Rapture

While reading The Folly of God by John Caputo, he mentions early on the rapture and how if it were true he would be quite content to see the “right wing” leave earth as long as he were left behind. It made me chuckle, and reminded me of a sermon by Bill Leonard where he said something very similar. Basically, he said that if the rapture were to take place, he would want to be left behind because he was certain that’s where Jesus would be found, among the hurting and forgotten.

While I chuckle at the quote from Caputo and nod in agreement with Leonard now, I also weep from my experience, and the experience of so many others, for whom the false doctrine of the “rapture” has caused so much religious trauma.

I can’t remember how old I was when our pastor decided to do a sermon series on Revelation, but that series, which was heavily influenced by the crap theologies of dispensationalism, tribulationism, millenarianism, and junk pop Christian hits like Left Behind, deeply traumatized my developing brain.

The God proclaimed from the pulpit was one of hate and rage, callously subjecting millions of people to torture and pain, and then throwing them into eternal fire. And because of an extreme emphasis on such concepts as the “unpardonable sin,” and those who think they’re Christian but really aren’t, people for whom their conversion wasn’t true or deep enough, coupled with an active suppression and repression of any doubt or questions, I was led to deeply troubling questions.

How can I be sure I won’t be left behind?

How can I be sure that God loves me?

How can I be sure I was one of the elect?

So I lived in torment and trauma. Will the earth open up and swallow me into hell? Will I be left behind because of my doubts (cause clearly they prove I’m not Christian)? Will God torment me for all of eternity?

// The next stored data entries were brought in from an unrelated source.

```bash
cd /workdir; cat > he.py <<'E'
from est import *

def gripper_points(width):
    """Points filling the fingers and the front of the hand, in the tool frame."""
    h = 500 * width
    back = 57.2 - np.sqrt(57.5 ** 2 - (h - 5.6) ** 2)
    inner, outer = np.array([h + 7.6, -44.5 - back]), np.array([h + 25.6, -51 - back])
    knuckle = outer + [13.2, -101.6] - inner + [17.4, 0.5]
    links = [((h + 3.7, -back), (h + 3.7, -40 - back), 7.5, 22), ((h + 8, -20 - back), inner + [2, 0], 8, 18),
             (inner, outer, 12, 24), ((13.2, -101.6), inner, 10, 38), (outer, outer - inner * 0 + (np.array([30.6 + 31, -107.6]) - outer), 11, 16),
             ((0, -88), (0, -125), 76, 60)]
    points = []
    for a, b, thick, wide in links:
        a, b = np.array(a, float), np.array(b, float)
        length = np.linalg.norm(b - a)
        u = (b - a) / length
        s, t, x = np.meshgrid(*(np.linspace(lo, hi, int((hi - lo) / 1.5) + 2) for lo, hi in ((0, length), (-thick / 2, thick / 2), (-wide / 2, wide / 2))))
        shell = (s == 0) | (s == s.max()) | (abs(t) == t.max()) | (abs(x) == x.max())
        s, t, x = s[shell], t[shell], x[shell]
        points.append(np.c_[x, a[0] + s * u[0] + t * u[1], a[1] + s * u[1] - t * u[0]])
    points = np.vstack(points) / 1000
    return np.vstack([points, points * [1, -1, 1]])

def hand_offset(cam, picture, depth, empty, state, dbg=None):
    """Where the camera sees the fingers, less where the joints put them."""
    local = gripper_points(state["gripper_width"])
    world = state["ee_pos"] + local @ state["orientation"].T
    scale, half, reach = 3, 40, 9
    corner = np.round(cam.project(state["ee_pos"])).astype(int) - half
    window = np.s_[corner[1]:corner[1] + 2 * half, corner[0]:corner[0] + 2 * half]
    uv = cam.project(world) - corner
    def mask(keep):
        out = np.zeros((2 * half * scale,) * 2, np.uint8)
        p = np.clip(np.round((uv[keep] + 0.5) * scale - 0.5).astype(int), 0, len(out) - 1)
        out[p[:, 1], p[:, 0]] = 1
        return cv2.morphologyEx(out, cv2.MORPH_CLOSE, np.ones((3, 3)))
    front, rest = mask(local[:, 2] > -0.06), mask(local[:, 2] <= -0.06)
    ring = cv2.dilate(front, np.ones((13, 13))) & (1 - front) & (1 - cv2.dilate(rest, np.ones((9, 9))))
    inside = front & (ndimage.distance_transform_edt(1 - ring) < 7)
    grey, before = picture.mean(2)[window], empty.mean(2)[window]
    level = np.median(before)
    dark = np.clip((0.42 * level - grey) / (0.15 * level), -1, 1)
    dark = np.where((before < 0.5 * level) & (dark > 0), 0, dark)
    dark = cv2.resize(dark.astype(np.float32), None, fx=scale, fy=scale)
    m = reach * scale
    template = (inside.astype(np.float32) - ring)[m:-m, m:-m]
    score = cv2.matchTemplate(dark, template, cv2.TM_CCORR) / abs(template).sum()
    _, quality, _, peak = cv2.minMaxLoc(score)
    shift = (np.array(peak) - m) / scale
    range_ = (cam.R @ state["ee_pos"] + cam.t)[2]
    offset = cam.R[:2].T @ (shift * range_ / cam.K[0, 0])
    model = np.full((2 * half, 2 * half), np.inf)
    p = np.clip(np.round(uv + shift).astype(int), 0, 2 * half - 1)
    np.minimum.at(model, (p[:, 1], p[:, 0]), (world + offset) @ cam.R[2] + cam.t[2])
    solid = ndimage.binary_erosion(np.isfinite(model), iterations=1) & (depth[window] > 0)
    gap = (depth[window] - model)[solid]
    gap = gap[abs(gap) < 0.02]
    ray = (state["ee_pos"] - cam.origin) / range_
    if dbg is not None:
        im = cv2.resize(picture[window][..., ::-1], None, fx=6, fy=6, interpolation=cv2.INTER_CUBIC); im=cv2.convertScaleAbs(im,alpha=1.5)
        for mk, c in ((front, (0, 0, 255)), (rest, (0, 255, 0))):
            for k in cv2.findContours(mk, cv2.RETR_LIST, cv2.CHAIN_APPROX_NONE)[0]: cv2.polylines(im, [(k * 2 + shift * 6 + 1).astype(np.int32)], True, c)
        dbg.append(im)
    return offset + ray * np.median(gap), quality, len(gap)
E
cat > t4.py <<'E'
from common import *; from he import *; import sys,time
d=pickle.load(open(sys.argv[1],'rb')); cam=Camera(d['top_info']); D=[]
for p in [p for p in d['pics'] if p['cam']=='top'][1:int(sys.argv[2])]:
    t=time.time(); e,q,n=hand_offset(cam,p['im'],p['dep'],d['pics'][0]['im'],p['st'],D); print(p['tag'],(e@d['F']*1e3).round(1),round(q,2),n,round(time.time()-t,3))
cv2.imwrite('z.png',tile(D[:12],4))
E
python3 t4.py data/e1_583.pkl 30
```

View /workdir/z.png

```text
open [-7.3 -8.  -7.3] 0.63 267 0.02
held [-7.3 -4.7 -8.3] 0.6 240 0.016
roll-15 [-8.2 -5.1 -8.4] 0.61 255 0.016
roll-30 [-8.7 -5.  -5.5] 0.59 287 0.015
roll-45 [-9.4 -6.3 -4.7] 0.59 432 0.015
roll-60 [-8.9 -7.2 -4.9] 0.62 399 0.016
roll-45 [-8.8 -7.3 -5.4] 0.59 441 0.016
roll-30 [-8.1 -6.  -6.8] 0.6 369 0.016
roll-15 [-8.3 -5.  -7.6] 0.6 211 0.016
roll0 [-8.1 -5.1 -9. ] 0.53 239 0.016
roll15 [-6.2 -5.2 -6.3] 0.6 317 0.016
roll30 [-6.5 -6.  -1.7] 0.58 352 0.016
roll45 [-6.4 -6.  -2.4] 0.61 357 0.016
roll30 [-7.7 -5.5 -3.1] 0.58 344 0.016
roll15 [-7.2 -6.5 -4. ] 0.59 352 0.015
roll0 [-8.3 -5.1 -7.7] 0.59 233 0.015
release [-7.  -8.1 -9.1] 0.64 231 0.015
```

I recall what felt like an almost nightly routine of waking in the middle of the night and being frightened by the silence in the house. I would then wander down the hall to check in my parents’ room to make sure that they were still there; that the rapture hadn’t happened and that I had been left behind.

My God, what trauma!

I swear that not one theology has done more harm to Christians and to the perception of religion as a whole than this unorthodox, unbiblical belief.

It casts God as a capricious, vengeful being that joys in the torment of his (intentional gendered language here) creation. Whereas the Bible, and mystical religion in general, pictures the Divine as a lover, or as a mother caring for her children at her bosom.

I have to admit I’m still bitter about the prevalence of these kinds of horrible theology in my upbringing, and the harm, deep trauma, they caused in my life and the lives of so many. I just hope we can learn to do better, and that eventually those who ascribe to such “theologies” will eventually see them for what they are, abusive tools of control and not creations of love.